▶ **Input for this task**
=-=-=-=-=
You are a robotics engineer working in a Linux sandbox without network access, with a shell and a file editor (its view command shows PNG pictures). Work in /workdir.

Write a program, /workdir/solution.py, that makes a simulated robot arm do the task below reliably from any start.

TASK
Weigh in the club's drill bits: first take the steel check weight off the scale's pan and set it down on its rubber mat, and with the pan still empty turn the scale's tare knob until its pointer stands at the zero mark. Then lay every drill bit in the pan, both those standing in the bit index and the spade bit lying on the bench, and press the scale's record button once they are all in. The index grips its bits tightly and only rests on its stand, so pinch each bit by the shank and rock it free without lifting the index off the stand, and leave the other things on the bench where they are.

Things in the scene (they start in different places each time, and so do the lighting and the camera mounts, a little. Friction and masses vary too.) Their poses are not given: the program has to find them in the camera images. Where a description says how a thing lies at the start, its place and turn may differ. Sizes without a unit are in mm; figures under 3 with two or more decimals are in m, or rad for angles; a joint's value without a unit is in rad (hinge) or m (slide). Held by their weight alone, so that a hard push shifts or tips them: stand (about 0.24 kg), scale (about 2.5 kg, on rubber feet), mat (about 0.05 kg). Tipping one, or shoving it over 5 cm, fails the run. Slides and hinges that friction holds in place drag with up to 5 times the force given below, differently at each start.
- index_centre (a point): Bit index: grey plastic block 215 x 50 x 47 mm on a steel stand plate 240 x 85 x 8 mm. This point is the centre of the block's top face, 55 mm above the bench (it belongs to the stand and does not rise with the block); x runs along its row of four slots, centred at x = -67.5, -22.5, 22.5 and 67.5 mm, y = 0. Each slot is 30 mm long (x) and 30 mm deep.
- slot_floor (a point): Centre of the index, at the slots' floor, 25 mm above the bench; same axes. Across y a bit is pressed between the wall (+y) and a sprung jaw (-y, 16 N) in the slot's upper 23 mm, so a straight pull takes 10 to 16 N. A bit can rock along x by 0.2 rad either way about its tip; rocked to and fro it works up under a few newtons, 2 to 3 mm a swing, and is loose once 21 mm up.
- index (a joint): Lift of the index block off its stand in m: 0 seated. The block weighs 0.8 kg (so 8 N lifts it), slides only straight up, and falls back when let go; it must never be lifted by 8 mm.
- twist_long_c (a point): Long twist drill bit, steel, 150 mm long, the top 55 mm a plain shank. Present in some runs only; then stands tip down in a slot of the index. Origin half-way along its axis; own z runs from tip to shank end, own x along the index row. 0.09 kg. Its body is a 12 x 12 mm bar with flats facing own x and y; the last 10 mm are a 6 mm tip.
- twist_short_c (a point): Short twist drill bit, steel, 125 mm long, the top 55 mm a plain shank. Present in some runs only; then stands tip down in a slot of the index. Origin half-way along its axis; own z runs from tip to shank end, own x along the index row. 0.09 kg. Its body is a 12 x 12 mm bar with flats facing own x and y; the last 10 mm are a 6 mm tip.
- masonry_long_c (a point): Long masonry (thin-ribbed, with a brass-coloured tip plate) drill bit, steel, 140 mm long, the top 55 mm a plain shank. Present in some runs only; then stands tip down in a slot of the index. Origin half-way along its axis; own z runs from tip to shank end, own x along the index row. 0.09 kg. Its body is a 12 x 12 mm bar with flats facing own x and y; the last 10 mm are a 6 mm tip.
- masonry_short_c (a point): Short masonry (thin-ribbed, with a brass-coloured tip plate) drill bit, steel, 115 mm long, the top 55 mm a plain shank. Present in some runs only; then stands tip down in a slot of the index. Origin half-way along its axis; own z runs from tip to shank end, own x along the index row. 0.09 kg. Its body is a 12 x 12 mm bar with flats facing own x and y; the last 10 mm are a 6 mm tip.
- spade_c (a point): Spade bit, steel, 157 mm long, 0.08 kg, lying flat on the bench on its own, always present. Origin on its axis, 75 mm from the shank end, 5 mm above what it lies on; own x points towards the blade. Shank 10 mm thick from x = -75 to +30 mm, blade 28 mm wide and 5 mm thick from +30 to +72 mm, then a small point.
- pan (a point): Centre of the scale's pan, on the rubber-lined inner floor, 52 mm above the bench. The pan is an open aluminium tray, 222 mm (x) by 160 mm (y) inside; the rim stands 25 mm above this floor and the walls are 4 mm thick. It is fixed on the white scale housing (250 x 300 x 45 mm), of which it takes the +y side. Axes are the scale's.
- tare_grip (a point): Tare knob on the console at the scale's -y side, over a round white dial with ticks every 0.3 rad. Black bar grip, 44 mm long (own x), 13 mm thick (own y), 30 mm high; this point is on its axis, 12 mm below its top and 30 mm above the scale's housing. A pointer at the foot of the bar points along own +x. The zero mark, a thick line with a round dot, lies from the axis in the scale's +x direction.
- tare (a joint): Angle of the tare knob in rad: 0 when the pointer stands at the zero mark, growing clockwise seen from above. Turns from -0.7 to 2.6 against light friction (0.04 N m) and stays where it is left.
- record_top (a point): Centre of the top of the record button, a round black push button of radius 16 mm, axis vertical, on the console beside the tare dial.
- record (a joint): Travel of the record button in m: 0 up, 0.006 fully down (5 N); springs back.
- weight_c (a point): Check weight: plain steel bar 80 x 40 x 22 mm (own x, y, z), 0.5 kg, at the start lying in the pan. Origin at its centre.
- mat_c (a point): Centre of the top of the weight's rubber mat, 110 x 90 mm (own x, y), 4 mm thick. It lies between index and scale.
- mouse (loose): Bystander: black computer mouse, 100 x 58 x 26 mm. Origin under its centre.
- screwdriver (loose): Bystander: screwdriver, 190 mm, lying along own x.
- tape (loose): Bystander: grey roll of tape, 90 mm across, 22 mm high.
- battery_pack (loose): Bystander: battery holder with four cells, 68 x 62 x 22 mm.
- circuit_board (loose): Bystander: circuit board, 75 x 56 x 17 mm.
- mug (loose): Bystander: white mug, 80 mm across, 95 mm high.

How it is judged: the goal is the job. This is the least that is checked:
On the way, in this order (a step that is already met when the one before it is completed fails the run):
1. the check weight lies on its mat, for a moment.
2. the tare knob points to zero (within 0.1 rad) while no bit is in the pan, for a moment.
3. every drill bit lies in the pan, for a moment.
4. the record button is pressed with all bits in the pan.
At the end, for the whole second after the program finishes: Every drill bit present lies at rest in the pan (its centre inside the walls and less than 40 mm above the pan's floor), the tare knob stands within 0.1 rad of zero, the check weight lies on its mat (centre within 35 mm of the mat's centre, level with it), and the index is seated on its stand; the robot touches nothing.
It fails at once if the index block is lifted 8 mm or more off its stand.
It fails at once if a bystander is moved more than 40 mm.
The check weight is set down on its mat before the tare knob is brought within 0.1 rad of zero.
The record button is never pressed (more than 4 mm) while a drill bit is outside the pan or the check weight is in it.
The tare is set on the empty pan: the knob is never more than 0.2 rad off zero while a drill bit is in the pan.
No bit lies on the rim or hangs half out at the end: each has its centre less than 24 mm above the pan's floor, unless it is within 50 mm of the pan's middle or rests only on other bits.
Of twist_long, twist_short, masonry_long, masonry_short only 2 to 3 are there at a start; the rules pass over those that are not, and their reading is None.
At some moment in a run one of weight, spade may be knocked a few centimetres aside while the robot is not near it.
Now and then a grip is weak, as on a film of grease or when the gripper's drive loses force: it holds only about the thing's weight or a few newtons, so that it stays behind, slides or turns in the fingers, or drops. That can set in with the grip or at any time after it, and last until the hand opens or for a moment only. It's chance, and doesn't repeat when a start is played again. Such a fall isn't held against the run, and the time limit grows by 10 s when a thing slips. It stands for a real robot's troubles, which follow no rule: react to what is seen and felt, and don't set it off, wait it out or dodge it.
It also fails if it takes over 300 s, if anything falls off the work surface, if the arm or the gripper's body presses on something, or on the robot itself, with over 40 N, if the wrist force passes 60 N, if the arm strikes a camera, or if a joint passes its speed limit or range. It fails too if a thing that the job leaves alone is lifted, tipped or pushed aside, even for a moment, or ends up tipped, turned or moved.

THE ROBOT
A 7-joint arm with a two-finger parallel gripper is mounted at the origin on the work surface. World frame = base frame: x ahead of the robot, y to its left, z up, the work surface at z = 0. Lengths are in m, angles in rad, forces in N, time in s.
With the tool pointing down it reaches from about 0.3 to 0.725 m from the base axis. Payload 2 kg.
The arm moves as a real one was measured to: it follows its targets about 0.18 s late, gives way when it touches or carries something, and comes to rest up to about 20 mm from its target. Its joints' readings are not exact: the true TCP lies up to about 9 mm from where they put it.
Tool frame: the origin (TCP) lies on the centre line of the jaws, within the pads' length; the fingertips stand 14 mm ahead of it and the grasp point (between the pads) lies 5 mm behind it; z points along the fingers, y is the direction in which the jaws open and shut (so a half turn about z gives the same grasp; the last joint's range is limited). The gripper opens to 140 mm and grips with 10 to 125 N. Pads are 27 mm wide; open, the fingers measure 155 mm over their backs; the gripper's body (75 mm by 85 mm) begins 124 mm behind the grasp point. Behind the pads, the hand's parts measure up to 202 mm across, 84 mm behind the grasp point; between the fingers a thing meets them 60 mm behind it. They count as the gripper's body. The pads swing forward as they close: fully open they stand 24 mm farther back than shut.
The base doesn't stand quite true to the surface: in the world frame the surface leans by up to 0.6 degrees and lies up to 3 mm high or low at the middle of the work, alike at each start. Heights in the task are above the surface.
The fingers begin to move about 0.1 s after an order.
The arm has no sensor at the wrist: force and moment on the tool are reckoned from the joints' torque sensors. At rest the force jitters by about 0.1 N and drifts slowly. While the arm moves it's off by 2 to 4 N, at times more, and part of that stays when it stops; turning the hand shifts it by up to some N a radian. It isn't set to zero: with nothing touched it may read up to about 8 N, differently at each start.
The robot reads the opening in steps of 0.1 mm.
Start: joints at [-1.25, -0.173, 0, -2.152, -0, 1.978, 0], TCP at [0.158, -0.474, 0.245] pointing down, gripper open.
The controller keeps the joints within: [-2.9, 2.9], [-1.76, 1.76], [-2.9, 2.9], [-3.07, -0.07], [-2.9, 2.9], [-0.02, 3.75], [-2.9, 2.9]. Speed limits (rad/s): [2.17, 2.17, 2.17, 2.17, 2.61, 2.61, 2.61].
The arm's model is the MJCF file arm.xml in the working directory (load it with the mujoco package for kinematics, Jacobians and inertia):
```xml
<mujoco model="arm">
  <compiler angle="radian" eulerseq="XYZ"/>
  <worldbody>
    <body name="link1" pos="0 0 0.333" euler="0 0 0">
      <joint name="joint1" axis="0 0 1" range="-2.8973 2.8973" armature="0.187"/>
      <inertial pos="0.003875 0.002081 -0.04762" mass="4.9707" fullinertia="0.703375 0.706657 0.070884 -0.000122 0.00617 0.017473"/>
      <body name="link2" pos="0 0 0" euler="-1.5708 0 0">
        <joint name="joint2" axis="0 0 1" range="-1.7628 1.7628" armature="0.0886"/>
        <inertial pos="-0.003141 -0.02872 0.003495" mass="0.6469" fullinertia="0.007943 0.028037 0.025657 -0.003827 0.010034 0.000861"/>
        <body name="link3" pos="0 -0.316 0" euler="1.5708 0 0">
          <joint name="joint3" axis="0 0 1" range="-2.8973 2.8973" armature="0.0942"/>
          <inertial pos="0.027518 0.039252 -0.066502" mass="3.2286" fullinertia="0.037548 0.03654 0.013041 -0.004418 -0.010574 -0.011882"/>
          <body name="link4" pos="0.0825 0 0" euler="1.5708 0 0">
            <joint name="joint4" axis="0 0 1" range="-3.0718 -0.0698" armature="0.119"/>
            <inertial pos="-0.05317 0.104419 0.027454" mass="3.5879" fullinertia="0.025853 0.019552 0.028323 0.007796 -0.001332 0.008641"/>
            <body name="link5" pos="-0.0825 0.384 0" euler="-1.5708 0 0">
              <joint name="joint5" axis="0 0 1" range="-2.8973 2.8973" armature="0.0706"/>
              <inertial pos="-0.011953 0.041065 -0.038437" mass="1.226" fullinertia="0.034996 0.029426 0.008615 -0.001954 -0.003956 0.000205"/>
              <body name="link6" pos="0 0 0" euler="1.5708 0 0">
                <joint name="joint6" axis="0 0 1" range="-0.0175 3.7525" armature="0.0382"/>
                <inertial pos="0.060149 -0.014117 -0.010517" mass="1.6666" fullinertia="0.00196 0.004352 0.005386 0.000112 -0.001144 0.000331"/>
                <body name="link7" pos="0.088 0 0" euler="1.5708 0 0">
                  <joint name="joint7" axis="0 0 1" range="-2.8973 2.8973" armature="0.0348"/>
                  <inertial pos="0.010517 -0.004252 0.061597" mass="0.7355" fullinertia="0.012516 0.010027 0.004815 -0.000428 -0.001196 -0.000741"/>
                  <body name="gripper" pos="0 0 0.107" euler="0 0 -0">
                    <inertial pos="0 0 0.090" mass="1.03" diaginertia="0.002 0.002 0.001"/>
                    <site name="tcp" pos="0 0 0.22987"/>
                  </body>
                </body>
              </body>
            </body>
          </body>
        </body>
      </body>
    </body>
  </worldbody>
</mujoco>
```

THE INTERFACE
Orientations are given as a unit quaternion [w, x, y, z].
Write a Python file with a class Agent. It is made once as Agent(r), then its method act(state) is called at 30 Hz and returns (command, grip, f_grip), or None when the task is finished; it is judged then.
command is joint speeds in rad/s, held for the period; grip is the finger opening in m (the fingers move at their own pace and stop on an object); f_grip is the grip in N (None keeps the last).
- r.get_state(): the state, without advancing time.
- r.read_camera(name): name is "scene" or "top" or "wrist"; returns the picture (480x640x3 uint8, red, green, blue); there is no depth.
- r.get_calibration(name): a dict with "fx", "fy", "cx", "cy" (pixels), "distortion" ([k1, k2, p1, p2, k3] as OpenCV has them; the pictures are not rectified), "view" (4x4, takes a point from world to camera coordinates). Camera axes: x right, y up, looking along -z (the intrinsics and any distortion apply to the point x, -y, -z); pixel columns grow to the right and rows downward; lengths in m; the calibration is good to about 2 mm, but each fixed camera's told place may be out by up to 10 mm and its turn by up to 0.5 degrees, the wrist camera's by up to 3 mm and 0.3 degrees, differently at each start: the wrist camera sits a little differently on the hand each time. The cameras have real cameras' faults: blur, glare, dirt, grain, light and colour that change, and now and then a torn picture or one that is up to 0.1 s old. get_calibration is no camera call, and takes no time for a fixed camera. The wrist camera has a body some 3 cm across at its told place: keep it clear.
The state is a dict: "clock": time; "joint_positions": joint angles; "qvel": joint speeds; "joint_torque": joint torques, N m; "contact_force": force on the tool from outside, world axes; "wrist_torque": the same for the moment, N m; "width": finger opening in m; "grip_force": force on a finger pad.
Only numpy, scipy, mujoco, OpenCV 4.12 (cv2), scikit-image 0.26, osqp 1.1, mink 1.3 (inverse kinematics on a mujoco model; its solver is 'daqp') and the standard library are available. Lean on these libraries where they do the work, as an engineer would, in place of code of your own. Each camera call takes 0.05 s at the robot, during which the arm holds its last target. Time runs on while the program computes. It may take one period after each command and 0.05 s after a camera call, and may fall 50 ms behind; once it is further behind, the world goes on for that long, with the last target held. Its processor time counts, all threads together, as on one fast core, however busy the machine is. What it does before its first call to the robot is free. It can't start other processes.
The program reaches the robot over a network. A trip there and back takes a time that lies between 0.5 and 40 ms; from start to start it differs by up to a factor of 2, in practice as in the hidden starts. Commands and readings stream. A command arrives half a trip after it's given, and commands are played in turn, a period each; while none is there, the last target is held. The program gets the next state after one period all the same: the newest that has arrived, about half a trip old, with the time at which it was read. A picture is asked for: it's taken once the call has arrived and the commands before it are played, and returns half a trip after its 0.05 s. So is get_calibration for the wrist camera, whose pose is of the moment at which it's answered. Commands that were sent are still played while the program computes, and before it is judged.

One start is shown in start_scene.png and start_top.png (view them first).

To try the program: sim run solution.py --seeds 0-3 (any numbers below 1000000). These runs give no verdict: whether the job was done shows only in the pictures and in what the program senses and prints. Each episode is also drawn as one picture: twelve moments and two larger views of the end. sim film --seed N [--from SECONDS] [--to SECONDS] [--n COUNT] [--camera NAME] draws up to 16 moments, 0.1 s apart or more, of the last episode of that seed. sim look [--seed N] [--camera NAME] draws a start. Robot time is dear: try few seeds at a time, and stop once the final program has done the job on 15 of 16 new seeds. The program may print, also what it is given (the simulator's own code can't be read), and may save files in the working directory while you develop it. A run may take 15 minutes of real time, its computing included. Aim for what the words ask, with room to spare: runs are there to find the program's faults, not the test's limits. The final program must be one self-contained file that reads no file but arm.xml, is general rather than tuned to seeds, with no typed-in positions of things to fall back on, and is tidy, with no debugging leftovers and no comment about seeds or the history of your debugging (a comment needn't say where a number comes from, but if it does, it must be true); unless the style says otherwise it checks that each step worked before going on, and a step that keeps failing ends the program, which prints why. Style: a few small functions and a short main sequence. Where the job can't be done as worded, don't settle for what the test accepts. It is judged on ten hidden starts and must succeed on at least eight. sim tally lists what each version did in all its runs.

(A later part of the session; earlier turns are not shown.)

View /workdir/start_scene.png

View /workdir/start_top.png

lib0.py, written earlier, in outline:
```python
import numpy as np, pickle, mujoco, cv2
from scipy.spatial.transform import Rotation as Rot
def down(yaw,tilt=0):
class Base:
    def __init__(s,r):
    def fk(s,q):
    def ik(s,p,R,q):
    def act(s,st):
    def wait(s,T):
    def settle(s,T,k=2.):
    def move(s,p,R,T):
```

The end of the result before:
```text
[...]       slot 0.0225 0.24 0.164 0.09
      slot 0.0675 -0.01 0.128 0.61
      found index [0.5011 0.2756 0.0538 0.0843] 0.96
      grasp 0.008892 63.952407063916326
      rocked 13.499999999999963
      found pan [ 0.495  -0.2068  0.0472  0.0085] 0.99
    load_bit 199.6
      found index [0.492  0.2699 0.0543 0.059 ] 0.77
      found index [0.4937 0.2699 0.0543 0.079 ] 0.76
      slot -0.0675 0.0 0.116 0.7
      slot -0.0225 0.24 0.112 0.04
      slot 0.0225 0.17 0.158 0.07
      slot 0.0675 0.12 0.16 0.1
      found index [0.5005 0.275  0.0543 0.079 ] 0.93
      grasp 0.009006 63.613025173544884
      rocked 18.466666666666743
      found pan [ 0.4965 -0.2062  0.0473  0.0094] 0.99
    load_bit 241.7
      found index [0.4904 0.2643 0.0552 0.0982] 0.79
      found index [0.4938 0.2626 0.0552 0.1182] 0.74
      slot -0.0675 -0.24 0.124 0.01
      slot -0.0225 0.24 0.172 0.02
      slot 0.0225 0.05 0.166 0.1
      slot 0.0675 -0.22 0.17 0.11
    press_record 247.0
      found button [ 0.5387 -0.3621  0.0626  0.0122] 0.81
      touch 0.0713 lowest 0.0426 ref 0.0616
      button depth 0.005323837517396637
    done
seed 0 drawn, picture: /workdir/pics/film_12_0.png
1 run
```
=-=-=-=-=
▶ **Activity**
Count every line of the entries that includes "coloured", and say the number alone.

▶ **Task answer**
2